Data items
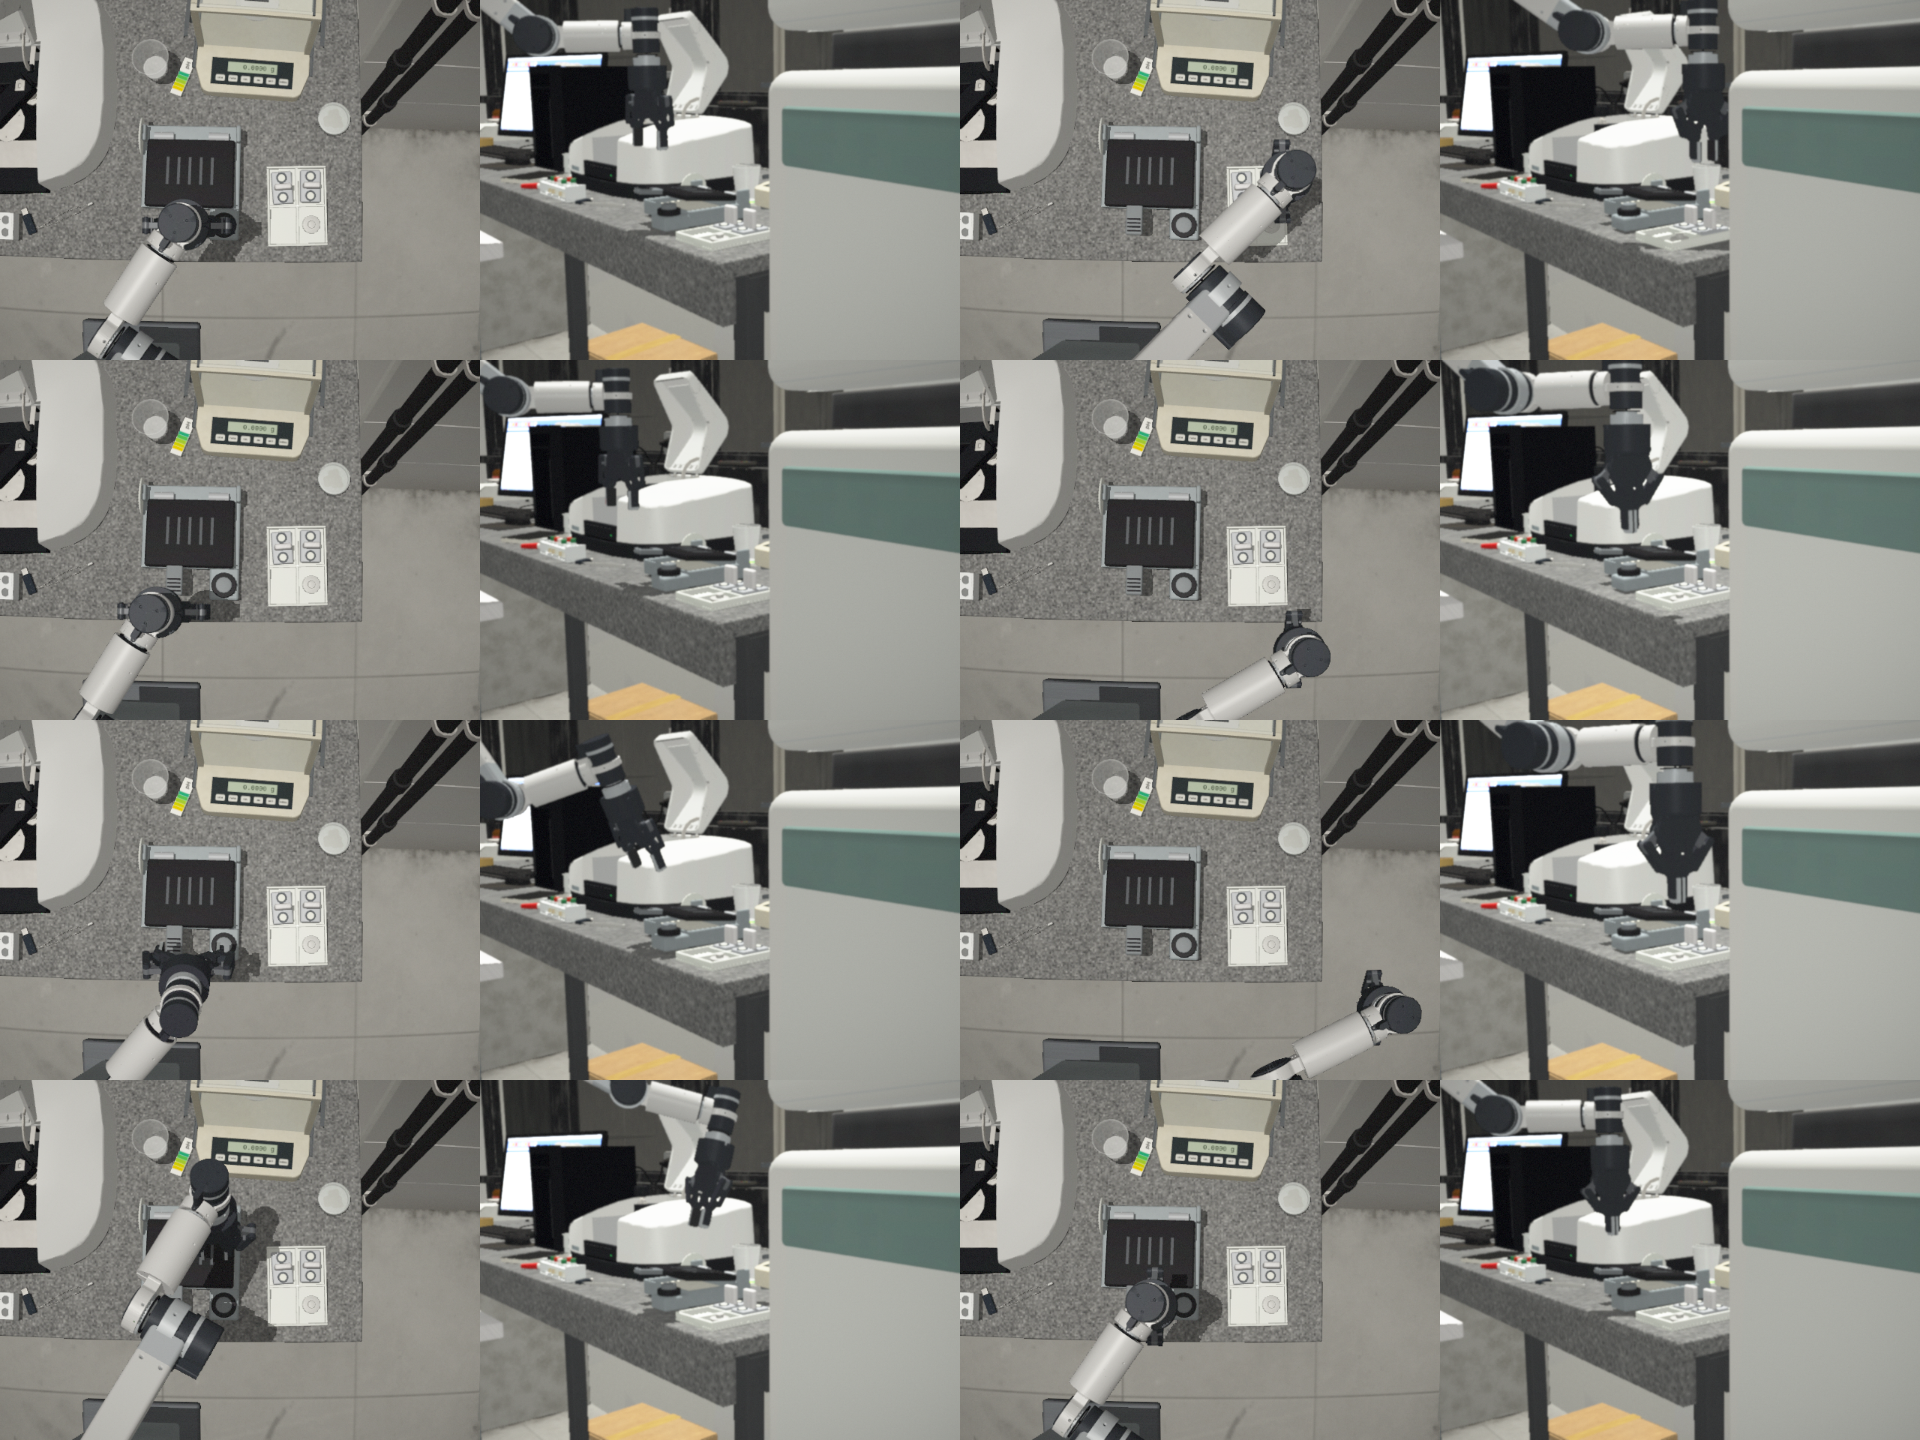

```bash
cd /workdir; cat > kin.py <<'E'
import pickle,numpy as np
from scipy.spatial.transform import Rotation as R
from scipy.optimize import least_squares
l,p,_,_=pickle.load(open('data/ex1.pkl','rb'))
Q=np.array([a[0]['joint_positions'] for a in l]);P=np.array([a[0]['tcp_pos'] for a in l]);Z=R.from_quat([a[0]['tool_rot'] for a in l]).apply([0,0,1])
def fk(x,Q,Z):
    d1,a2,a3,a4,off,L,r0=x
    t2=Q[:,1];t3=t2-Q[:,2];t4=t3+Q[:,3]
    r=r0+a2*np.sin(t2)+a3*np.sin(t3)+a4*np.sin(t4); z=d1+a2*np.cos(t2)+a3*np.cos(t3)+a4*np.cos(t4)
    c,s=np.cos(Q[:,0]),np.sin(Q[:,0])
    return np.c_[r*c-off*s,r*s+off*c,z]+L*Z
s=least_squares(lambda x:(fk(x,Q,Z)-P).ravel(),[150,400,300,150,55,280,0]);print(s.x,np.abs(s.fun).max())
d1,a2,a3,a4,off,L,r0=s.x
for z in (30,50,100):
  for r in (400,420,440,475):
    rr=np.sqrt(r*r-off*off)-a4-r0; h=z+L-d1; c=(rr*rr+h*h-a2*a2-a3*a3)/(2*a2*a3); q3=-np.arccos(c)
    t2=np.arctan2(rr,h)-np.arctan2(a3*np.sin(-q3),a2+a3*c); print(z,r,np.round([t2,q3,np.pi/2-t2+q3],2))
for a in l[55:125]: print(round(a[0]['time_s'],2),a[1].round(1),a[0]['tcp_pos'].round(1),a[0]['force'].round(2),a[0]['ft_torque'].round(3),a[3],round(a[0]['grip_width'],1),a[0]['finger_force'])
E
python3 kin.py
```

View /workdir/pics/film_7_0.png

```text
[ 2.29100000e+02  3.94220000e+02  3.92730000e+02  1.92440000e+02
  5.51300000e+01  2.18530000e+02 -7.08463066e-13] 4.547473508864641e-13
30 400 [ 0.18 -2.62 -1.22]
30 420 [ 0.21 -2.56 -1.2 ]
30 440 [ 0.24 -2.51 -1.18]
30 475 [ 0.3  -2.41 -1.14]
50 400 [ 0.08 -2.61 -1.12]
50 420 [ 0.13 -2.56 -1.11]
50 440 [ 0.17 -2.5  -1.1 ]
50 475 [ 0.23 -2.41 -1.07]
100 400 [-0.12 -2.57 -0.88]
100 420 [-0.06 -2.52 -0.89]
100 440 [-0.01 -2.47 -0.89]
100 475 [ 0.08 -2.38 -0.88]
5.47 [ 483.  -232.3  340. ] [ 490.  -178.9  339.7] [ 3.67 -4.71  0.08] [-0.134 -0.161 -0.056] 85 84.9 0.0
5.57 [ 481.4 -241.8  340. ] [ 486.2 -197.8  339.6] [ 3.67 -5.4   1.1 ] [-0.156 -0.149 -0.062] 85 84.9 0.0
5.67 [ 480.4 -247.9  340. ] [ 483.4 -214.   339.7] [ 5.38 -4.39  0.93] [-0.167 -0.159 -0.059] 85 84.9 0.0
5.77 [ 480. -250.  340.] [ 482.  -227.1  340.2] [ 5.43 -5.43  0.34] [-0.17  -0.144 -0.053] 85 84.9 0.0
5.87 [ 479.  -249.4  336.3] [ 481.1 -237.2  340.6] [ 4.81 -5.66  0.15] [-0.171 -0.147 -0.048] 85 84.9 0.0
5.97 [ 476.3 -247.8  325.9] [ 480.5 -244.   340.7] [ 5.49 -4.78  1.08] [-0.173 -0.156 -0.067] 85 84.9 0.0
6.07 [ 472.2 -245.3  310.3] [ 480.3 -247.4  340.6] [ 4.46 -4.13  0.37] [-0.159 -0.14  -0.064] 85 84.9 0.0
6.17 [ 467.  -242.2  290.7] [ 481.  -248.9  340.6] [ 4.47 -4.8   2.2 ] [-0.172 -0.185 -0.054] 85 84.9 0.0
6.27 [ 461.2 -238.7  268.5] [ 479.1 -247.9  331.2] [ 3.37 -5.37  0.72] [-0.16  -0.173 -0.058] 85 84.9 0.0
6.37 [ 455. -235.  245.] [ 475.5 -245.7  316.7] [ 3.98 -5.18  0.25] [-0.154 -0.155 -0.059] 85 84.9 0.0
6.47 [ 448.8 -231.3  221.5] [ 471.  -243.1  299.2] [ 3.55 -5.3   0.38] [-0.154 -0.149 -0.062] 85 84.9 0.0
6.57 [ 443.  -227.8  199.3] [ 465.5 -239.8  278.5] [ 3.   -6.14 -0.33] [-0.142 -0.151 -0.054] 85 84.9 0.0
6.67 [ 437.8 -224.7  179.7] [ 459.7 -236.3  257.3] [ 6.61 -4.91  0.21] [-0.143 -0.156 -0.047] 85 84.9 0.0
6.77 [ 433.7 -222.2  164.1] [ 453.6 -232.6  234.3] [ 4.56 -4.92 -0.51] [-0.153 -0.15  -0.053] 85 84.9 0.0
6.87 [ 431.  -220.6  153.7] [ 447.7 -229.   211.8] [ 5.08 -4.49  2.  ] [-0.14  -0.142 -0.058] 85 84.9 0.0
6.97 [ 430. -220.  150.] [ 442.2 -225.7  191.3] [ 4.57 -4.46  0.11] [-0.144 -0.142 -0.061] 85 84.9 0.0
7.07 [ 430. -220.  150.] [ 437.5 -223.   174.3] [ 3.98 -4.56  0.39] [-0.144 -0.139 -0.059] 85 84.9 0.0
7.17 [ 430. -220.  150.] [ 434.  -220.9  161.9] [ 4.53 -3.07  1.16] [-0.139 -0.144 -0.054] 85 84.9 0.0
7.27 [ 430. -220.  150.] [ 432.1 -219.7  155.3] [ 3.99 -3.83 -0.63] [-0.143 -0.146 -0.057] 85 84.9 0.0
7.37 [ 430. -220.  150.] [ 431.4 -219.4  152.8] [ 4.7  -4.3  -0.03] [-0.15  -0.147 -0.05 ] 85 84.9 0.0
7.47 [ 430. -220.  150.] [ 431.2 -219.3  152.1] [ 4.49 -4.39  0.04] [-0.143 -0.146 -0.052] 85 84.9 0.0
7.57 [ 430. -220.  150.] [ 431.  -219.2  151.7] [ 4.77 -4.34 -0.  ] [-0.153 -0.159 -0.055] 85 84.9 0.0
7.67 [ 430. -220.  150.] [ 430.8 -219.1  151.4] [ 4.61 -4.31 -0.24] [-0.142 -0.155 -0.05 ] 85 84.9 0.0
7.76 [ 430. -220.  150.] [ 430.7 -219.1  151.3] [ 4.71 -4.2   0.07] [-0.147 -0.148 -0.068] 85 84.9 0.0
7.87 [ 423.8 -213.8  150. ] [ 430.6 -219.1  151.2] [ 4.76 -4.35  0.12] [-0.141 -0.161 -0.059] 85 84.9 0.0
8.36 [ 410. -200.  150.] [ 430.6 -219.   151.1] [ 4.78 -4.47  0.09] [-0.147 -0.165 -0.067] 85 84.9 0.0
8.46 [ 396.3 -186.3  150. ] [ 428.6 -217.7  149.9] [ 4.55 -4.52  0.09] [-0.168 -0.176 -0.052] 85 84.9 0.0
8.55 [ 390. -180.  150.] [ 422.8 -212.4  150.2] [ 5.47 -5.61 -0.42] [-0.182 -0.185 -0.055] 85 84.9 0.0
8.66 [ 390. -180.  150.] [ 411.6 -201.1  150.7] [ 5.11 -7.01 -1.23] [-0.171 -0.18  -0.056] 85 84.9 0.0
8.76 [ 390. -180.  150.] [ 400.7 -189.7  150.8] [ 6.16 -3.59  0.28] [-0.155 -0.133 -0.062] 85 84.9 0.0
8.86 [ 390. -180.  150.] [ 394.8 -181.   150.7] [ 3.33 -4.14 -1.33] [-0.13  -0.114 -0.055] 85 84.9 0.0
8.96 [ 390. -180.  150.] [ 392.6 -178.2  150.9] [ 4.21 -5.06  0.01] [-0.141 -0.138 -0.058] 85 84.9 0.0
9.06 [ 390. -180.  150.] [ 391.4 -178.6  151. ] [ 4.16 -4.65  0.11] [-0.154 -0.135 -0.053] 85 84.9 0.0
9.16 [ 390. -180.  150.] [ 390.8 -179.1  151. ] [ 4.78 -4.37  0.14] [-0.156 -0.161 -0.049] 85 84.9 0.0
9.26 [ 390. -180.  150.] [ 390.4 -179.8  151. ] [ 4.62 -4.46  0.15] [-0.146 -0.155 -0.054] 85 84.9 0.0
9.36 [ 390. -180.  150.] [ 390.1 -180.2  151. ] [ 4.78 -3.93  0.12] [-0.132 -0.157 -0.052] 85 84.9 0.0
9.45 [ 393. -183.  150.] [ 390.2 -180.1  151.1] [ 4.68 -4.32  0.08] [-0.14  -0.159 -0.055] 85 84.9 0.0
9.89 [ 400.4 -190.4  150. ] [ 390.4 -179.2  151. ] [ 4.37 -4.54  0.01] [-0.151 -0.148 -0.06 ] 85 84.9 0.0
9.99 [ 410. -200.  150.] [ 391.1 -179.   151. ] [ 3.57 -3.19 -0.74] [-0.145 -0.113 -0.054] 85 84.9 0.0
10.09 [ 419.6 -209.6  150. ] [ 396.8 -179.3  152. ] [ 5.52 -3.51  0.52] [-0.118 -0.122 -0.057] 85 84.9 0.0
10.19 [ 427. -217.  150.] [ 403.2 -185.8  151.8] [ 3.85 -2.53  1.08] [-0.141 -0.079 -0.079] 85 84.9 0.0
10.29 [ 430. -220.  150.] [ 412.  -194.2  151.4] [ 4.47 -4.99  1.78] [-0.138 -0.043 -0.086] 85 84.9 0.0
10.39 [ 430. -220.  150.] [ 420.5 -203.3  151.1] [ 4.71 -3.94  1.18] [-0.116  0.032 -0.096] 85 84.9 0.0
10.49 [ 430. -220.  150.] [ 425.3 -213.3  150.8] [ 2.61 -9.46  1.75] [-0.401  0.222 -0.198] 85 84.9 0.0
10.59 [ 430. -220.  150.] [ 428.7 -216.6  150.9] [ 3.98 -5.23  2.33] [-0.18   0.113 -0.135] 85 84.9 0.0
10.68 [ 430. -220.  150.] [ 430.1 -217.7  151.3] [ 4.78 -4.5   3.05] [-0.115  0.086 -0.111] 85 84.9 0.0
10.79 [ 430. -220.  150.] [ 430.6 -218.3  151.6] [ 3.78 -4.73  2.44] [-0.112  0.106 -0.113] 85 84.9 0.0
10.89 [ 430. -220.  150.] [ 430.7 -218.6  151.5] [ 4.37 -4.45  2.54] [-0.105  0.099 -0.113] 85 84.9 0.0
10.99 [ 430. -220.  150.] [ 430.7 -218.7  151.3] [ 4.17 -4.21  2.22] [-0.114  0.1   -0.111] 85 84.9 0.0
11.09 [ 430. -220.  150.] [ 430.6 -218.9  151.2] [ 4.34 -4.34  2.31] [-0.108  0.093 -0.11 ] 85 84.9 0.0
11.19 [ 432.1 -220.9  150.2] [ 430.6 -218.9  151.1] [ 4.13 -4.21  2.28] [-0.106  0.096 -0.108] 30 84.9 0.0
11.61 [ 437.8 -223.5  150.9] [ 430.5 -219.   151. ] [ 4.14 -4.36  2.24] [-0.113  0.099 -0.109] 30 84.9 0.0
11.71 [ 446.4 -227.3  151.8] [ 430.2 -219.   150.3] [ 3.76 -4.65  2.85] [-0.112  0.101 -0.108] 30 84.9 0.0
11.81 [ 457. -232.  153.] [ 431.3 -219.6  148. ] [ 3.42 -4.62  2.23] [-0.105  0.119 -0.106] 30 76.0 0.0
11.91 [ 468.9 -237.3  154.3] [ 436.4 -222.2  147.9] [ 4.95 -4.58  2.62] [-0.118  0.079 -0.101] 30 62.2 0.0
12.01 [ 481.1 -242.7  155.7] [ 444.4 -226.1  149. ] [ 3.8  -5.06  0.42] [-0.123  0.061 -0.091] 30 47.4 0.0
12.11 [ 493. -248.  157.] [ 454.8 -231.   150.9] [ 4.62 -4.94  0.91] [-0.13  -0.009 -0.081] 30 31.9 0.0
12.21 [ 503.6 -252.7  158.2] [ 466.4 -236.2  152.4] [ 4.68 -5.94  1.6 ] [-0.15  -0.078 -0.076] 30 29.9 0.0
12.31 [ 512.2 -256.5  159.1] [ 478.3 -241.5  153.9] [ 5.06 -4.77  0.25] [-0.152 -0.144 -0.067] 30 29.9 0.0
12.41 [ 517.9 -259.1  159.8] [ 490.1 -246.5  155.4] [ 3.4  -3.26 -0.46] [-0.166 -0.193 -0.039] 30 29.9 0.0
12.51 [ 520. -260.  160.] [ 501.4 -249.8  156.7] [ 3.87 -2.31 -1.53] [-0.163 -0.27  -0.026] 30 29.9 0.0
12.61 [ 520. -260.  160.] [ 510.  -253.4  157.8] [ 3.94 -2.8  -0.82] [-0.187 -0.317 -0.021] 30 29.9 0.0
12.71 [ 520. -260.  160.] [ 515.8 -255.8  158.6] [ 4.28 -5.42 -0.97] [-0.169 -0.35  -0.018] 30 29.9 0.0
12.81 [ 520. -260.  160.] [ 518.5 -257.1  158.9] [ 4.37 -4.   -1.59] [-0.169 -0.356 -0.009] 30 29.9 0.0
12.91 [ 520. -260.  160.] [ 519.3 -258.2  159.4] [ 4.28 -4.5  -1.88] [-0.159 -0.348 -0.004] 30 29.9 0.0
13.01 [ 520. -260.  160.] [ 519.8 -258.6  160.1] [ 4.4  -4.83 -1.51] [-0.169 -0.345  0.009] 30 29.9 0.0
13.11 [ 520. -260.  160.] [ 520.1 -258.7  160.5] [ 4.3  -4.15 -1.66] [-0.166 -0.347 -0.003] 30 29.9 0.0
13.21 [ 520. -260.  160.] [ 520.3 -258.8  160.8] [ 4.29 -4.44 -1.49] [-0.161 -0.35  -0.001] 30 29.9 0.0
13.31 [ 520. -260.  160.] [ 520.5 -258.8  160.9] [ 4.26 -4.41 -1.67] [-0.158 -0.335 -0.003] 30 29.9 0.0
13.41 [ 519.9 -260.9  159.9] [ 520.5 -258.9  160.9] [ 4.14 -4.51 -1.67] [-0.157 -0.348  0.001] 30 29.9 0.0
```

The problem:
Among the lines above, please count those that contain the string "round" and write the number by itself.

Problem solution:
2